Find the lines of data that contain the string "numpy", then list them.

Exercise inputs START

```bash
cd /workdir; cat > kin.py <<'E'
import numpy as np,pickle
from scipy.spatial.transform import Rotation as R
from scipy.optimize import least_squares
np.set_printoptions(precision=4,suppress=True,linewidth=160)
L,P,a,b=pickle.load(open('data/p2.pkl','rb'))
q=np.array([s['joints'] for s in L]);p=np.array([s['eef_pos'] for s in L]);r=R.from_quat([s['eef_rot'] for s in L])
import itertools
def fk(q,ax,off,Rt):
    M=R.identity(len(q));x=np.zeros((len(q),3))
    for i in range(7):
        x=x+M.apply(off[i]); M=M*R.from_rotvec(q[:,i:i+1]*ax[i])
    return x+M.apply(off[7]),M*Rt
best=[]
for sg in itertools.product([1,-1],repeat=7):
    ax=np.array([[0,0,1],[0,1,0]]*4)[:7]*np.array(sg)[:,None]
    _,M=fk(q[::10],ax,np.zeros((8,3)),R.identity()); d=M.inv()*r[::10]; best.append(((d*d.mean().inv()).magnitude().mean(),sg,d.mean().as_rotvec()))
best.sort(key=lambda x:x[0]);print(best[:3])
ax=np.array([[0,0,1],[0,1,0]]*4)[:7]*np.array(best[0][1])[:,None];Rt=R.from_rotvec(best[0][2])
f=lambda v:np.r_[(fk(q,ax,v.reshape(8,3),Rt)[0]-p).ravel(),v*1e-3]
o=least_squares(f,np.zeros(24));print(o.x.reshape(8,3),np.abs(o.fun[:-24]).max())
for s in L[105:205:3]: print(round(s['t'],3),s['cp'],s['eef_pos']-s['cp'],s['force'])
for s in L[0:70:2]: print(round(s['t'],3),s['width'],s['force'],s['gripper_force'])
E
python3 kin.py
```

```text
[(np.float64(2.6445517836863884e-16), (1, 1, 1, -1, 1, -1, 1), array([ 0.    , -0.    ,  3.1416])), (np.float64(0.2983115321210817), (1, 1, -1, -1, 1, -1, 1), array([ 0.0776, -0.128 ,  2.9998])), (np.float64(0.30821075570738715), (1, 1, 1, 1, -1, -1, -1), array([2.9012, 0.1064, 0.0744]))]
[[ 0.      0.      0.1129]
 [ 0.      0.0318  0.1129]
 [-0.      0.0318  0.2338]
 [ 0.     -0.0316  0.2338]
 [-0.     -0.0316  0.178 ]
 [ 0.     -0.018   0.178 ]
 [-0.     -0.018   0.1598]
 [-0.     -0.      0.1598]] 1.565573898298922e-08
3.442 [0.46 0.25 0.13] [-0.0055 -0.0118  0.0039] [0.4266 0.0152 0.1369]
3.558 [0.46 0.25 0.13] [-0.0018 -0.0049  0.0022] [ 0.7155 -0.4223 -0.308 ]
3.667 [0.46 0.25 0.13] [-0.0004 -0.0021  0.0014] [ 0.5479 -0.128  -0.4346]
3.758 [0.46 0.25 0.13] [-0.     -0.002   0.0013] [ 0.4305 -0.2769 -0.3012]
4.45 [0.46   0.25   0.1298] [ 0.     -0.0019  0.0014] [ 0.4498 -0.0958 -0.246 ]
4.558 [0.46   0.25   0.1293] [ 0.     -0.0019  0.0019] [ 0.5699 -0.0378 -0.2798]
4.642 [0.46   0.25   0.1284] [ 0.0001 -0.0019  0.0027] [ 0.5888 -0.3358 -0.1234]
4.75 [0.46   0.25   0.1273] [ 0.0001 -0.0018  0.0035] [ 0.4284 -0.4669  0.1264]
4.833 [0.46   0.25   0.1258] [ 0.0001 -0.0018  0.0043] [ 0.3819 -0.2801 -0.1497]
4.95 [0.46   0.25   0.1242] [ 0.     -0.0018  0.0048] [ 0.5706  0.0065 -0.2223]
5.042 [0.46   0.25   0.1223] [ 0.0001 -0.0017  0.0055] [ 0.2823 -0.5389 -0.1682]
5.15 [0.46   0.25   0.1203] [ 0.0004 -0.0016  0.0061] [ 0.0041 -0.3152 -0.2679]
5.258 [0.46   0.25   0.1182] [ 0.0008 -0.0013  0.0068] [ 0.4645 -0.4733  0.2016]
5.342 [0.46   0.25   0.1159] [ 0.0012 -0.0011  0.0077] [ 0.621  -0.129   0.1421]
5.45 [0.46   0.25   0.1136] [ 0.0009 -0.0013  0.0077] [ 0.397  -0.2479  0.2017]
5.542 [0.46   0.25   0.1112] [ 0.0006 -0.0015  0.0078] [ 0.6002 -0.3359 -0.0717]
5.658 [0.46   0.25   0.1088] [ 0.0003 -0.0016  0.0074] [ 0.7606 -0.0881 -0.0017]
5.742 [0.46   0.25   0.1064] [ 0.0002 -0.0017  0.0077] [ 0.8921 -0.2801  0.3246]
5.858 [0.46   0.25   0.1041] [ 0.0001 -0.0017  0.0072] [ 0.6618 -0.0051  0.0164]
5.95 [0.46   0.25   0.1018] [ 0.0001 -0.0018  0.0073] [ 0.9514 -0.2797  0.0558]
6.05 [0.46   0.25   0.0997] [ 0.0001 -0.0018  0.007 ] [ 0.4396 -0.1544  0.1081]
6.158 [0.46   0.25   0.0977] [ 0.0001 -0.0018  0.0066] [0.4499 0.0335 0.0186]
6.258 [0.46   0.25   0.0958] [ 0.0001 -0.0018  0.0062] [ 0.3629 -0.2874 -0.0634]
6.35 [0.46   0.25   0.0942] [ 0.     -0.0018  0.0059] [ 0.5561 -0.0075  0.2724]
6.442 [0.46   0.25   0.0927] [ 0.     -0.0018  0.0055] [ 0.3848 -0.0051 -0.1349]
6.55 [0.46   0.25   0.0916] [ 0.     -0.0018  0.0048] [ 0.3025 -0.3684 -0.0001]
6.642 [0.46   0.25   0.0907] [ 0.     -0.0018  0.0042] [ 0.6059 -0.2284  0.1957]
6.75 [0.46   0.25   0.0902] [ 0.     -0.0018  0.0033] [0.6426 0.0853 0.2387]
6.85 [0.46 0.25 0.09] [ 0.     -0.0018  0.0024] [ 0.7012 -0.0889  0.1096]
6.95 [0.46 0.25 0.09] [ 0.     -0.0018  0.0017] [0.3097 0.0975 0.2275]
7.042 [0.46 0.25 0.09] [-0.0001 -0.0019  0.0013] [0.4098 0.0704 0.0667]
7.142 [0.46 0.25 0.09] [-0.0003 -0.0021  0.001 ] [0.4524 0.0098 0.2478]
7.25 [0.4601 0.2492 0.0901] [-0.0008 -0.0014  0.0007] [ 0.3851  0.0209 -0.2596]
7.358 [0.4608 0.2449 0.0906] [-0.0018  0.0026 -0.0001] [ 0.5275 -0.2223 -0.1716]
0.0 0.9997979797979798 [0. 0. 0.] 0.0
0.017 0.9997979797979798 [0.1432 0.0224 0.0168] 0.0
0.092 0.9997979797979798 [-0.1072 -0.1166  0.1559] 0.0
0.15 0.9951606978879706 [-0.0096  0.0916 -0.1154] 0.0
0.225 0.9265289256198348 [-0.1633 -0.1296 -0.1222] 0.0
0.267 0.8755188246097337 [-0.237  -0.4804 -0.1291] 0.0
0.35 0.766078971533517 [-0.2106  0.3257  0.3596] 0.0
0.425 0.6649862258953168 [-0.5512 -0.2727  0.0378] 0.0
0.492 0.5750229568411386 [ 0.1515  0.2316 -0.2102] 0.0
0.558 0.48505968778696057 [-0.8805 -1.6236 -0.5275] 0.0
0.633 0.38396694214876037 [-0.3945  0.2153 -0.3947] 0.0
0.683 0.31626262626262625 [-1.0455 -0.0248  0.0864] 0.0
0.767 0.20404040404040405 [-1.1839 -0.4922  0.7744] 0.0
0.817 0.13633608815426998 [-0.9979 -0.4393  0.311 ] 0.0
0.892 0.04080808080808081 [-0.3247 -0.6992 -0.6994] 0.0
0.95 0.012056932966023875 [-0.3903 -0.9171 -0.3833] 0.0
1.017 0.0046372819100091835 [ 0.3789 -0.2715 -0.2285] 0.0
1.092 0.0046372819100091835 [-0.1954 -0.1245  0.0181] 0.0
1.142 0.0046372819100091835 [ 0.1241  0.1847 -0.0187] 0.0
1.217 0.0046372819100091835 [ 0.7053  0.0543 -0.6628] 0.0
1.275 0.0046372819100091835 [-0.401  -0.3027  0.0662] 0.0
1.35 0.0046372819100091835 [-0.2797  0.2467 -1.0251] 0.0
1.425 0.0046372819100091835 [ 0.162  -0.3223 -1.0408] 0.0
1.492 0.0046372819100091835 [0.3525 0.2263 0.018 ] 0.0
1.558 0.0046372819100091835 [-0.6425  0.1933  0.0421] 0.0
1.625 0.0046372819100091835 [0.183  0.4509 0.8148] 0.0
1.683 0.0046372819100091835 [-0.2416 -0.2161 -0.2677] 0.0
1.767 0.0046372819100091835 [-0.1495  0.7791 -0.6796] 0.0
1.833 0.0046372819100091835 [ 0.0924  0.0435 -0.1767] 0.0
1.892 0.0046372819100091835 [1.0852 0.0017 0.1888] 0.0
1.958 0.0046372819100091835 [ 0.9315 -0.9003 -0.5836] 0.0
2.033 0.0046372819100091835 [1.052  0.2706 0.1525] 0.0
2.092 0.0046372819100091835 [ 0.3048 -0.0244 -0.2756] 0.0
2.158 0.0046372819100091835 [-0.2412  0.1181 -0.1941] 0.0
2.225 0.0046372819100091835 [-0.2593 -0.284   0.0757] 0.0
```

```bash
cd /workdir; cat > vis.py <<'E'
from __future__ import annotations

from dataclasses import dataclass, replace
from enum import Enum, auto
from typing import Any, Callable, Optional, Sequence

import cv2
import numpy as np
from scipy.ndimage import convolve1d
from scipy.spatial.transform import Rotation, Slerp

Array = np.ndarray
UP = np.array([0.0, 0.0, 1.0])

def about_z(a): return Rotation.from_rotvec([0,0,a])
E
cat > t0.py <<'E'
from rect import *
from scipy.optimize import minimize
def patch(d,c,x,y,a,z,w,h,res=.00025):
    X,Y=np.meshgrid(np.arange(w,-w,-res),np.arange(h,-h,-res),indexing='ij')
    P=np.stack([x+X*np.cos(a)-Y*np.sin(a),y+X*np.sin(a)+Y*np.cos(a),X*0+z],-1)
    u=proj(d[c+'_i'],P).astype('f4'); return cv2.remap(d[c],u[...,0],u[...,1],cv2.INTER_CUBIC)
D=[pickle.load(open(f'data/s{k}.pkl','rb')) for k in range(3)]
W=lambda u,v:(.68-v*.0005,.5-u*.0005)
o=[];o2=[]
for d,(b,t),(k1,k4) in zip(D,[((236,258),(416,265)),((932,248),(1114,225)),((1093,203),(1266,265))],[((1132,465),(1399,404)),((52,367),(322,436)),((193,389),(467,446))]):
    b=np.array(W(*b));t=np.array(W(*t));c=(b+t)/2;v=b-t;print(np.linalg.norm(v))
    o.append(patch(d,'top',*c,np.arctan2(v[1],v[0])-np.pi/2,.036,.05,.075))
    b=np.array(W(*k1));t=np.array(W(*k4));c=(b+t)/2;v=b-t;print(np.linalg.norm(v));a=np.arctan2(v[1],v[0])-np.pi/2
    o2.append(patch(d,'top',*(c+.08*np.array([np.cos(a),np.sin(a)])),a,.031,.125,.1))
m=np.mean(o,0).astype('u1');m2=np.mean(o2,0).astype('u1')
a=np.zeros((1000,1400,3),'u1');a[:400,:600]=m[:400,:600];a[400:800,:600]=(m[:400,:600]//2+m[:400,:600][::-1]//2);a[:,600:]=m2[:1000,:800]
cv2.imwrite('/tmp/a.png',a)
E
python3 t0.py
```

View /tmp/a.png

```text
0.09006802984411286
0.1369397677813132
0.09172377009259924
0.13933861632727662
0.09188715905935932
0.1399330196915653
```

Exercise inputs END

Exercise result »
import numpy as np,pickle
import numpy as np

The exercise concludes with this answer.